No milk price drop expected
The cost of producing a litre of milk should fall by about 10 cents as a result of a drop in Fonterra's forecast payout to farmers.
However, the dairy co-operative is dampening expectations consumers will see a price drop at the supermarket.
Fonterra announced today that it expected the farm-gate price of milksolids would drop to $7 a kilogram in the year to June 2015. It also revised the payout for this season down from $8.65 to $8.40 a kilo.
Fonterra said that would mean the value of the milksolids in a litre of Anchor Blue milk would fall to 49 cents next year.
A litre of the blue-top milk contains 33 grams each of milk fat and protein, which would cost $4.45 and $10.35 per kilo respectively, it said.
Fonterra chief financial officer Lukas Paravicini said it could be assumed the cost drop would be reflected in retail prices "at some stage".
He qualified that by saying this year's increase in the price of milksolids, which peaked in February, had been absorbed by suppliers rather than passed on to consumers.
Fonterra Brands New Zealand managing director Peter McClure said he would "not expect to see much change at the shelf".

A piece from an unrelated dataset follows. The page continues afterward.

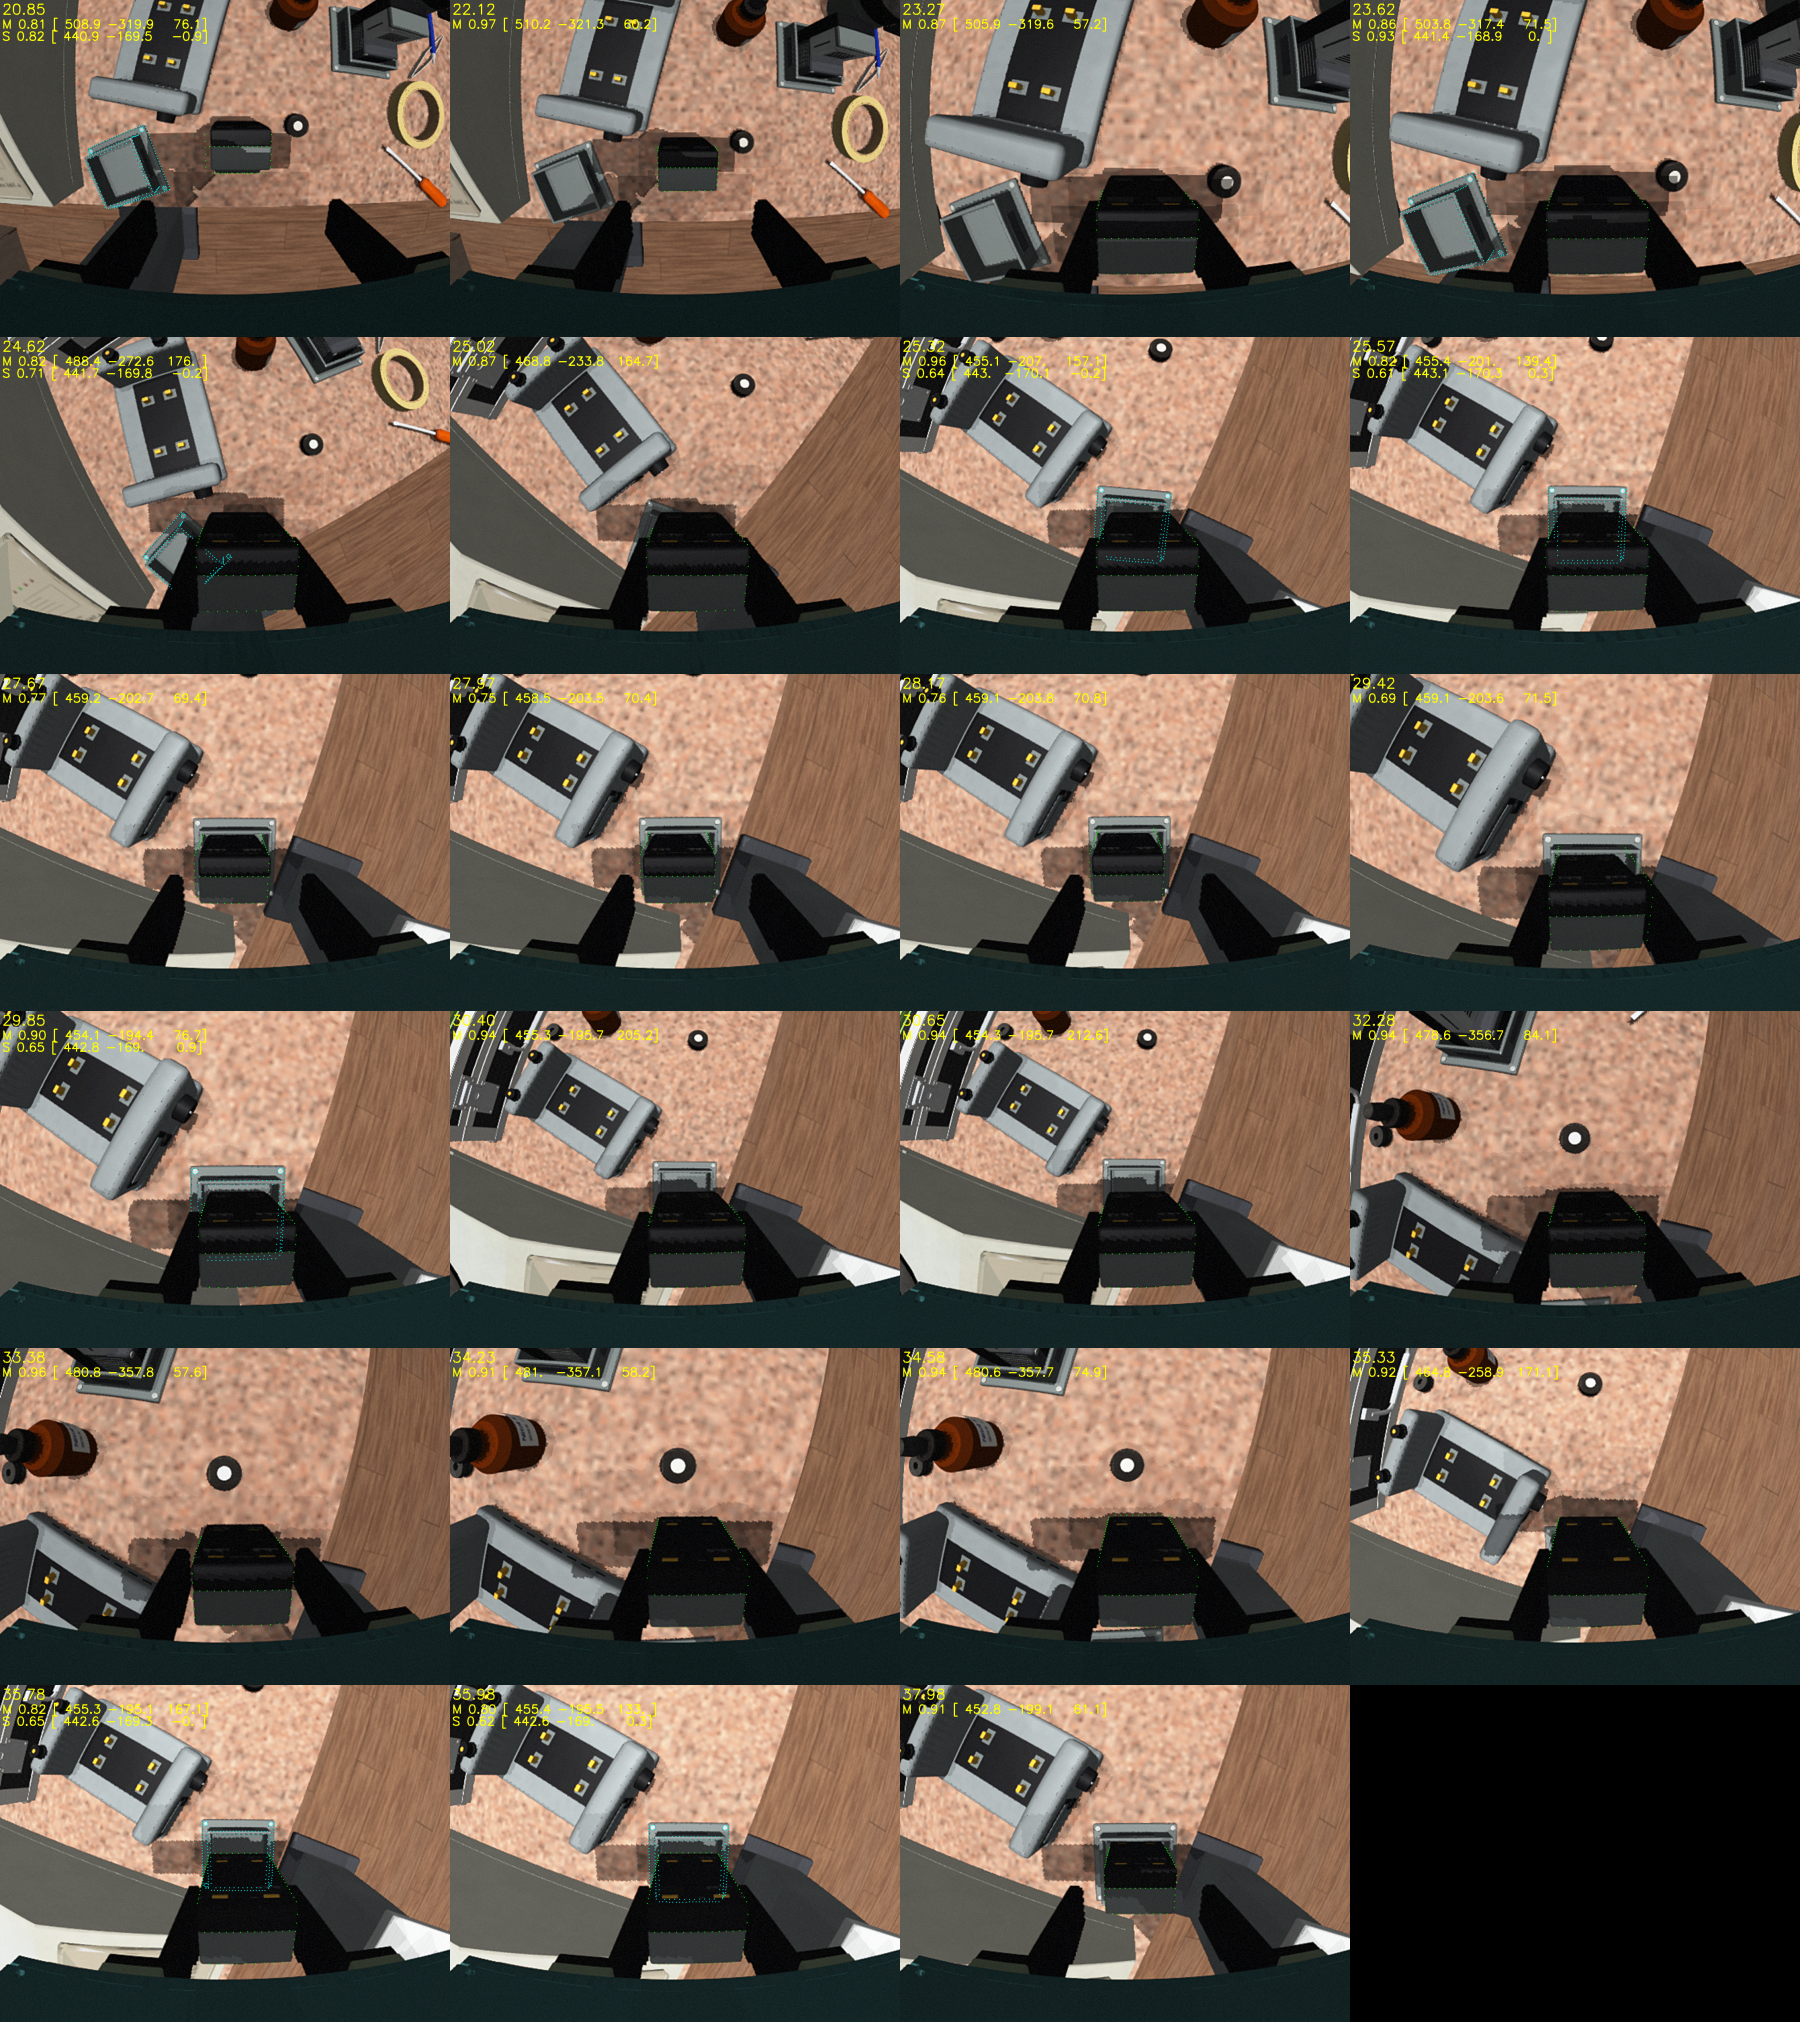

The dairy giant couldn't recover the previous cost rise because of what the market would bear, he said.
"Consumers and retailers have pushed back pretty hard," McClure said.
"We have taken a reasonable hit this year."
Other major components of the price of milk include production and distribution costs, retail margins and GST. The cheapest milk at Countdown today costs $1.78 a litre, in a three-litre bottle.
The bigger impact on consumers from Fonterra's reduced payouts may be the flow-on effects from the $2.2 billion cut to farmers' forecast income and the corresponding reduction in export earnings.
However, even under Fonterra's new forecasts, the price of milksolids remains near a historical high.